CN103401606A - Coherent optical time-domain reflectometer based on detection frequency coding - Google Patents

Abstract

The invention discloses a coherent optical time-domain reflectometer based on detection frequency coding, which comprises a laser, a first coupler, a frequency coder, a radio-frequency driver, a circulator, an optical interface, an optical filter, a second coupler, a photoelectric detector, a radio-frequency amplifier, a data acquisition module, a signal processing module and a display module. Laser light emitted by the laser passes through the frequency coder for frequency coding to obtain pulses of detection frequency pulse light and filling light which is complementary to the time sequence of the detection frequency pulse light. The frequency of the pulse of the detection frequency pulse light is different from the frequency of the pulse of the filling light. After the respective backward Raleigh scattering signals of the detection frequency pulse light and the filling light in an optical fiber line are fed back, the detection frequency pulse light and the filling light enter the optical filter through the third port of the circulator, the filtered detection light signal is coherent with local oscillator light at the second coupler, then coherent medium-frequency signals are output by the photoelectric detector and finally the medium-frequency signals are acquired and processed to obtain a time-domain curve which reflects the characteristics of the optical fiber line.

Description

A Coherent Optical Time Domain Reflectometer Based on Detection Frequency Coding

technical field

The invention belongs to the communication field, and in particular relates to a coherent optical time domain reflectometer used for optical fiber communication line characterization, event identification and fault location.

Background technique

Coherent optical time-domain reflectometry is usually used to monitor multi-relay ultra-long-distance optical fiber communication lines such as transoceanic submarine optical cables. Coherent optical time domain reflectometry uses the principle of lidar to locate the scattering and/or reflection point by injecting a detection light pulse into the optical fiber and recording the return time of the Rayleigh scattered light and/or reflected light of the light pulse in the optical fiber. The pulse width of the optical pulse corresponds to the spatial resolution of the measurement, and the two are proportional to each other. For example, the detection optical pulse width of 1 microsecond corresponds to the spatial resolution of 100 meters, and the pulse period is slightly longer than the round-trip time of the detection optical signal in the line. At the same time, it uses the coherent detection method to transfer the power of the detection signal light to the heterodyne intermediate frequency signal by heterodyning the detection light and the local oscillator light, so that most of the out-of-band noise can be suppressed by narrow-band filtering the intermediate frequency signal. This increases the dynamic range of the measurement.
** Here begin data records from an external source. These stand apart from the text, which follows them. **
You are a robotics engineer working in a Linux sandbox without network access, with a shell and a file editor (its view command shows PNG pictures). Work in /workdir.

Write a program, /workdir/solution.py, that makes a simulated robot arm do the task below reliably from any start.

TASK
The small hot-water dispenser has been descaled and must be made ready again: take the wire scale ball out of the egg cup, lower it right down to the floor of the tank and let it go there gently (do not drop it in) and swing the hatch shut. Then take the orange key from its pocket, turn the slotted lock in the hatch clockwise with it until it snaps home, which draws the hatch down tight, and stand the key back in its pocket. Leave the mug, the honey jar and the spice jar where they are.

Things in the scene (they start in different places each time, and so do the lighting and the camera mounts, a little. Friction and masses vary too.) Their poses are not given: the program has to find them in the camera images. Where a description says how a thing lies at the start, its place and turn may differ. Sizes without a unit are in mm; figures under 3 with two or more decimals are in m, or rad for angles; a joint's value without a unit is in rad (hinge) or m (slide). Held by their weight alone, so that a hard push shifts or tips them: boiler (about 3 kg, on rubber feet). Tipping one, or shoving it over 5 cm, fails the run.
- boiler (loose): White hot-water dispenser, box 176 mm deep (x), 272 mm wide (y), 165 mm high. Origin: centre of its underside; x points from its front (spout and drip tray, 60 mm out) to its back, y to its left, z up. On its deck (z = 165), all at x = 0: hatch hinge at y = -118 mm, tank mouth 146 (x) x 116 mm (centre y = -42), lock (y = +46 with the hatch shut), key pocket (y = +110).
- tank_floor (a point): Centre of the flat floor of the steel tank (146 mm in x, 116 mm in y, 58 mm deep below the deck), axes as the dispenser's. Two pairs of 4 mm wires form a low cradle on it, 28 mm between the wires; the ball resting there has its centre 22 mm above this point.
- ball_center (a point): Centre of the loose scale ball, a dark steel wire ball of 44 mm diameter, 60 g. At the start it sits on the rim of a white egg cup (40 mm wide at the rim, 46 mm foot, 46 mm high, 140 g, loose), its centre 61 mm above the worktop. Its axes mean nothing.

For multi-relay ultra-long-distance optical fiber communication lines, the longer the line distance, the larger the pulse period, and to obtain high spatial resolution, the pulse width should be as small as possible, so the duty cycle of the detection optical pulse is extremely small, for example, For the monitoring of a 10,000-kilometer transoceanic submarine optical cable, the pulse period is slightly longer than 100 milliseconds, and the pulse width is usually in the range of 1 microsecond to 100 microseconds. Since the lines mostly use erbium-doped fiber amplifiers as relay amplifiers, low duty-cycle optical pulses will cause transient effects in erbium-doped fiber amplifiers, and the transient effects will form optical surges when accumulated in each erbium-doped fiber amplifier, thereby The light pulse is seriously deformed, and even the erbium-doped fiber amplifier is damaged.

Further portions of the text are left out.